Official Gazette no. 223/2020 introduced Legislative Decree 111/2020 outlining urgent provisions regarding critical financial support requirements for the start of​​ the school year, connected to the COVID-19 epidemiological emergency, in force since 9th September.

Of particular interest is Article 5 of the aforementioned Decree entitled “Agile work and extraordinary leave for parents during the compulsory quarantine period of a cohabiting child due to contact at school”, intended to allow the management of​​ children up to at age 14 subjected to possible COVID quarantine​​ following the resumption of school activities.​​ 

According to this provision, by 31st December, an employee parent will be able to carry out their work according to agile working methods for all or part of the period corresponding to the duration of the quarantine of the cohabiting child under the age of 14, as ordered by the Prevention Department of the Local Health Authority which has territorial jurisdiction following contact within the school.

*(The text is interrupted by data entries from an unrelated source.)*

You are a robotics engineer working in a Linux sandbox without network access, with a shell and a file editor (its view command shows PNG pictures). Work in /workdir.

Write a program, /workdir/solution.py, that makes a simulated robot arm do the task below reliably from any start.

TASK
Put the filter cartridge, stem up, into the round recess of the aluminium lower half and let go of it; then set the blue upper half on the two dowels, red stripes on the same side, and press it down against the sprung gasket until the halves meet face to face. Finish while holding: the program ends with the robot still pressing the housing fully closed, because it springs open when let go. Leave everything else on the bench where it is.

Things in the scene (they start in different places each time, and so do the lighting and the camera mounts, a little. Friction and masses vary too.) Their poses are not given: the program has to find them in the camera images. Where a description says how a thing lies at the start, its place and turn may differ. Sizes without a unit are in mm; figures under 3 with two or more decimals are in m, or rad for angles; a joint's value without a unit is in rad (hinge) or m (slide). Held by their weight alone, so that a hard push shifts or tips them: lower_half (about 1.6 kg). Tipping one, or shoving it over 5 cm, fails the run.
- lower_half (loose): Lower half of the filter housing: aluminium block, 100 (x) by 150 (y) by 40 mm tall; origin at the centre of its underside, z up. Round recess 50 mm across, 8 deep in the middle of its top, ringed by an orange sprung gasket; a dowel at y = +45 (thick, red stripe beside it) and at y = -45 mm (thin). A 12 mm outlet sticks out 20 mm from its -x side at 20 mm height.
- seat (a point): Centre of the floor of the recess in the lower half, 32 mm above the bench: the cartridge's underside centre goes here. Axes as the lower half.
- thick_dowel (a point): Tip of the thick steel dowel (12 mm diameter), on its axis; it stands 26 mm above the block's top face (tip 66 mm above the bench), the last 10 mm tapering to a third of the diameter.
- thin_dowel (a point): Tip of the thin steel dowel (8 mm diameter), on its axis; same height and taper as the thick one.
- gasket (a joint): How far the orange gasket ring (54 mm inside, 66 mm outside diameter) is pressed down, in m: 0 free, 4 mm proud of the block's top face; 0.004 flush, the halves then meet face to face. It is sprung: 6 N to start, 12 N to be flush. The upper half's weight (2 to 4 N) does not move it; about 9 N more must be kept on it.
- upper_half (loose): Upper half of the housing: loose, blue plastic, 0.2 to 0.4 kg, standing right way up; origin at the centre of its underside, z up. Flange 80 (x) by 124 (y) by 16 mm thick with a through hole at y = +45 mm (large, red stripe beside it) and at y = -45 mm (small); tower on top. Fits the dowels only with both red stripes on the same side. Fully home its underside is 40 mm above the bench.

If working performance cannot be carried out according to agile methods and, in any case, as an alternative to agile work, one of the parents, alternately to the​​ other, may abstain from work for all or part of the period corresponding to the duration of the quarantine, taking advantage of leave which is recognized with an indemnity equal to 50% of salary (calculated according to the provisions of article 23, Legislative Decree 151/2001, with the exception of paragraph 2 of the same article) and coverage with notional contributions, yet within the limits of expected expenditure, beyond which INPS will not be able to admit further applications.

For the days in which a​​ parent benefits from such concessions, or for other reasons is involved in agile working or does not carry out their working activity, the other parent cannot request benefits according to any of the aforementioned measures.